- Kalateh-ye Mir Alam Location within Iran
- Coordinates: 36°30′13″N 56°38′30″E﻿ / ﻿36.50361°N 56.64167°E
- Country: Iran
- Province: Semnan
- County: Meyami
- District: Central
- Rural District: Farumad

Population (2016)
- • Total: 100
- Time zone: UTC+3:30 (IRST)

= Kalateh-ye Mir Alam =

Village in Semnan province, Iran

Kalateh-ye Mir Alam (کلاته مير اعلم) (Note: Also romanized as Kalāteh-ye Mīr ‘Alam; formerly known as Kalateh-ye Mir Al (کلاته ميراعل), also romanized as Kalāteh-ye Mīr Āʿl) is a village in Farumad Rural District of the Central District in Meyami County, Semnan province, Iran.

==Demographics==
===Population===
At the time of the 2006 National Census, the village's population, as Kalateh-ye Mir Al, was 115 in 31 households, when it was in the former Meyami District of Shahrud County.
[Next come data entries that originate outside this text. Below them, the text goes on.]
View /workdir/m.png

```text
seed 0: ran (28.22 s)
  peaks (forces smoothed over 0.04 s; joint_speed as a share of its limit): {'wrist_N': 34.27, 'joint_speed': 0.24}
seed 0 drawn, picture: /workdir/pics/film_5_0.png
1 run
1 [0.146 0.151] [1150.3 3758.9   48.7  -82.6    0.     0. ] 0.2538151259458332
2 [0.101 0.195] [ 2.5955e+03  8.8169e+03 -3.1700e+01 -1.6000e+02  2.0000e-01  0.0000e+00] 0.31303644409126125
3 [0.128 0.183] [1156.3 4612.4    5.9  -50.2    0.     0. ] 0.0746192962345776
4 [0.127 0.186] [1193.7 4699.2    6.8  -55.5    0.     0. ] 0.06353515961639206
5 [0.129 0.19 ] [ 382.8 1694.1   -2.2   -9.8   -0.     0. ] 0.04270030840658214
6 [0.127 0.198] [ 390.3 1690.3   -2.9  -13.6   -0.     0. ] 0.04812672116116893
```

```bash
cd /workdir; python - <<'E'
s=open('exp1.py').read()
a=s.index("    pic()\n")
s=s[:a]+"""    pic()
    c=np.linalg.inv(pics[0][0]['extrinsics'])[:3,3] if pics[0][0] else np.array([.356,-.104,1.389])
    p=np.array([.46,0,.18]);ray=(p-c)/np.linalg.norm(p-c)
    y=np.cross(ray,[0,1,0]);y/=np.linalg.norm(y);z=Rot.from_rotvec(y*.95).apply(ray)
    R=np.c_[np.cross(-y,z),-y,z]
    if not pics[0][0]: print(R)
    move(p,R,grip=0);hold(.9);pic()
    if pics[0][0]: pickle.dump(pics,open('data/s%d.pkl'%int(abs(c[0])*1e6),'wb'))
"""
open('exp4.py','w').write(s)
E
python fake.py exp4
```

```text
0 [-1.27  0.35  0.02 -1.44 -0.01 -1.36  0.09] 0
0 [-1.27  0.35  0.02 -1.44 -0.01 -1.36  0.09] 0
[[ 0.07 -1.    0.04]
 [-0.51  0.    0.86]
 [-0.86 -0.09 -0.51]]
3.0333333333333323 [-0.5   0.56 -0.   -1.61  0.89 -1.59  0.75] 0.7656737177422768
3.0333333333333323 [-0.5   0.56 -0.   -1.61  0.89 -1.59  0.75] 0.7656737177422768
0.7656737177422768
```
The following census in 2011 counted 69 people in 25 households, by which time the village was listed as Kalateh-ye Mir Alam. The 2016 census measured the population of the village as 100 people in 32 households, by which time the district had been separated from the county in the establishment of Meyami County. The rural district was transferred to the new Central District.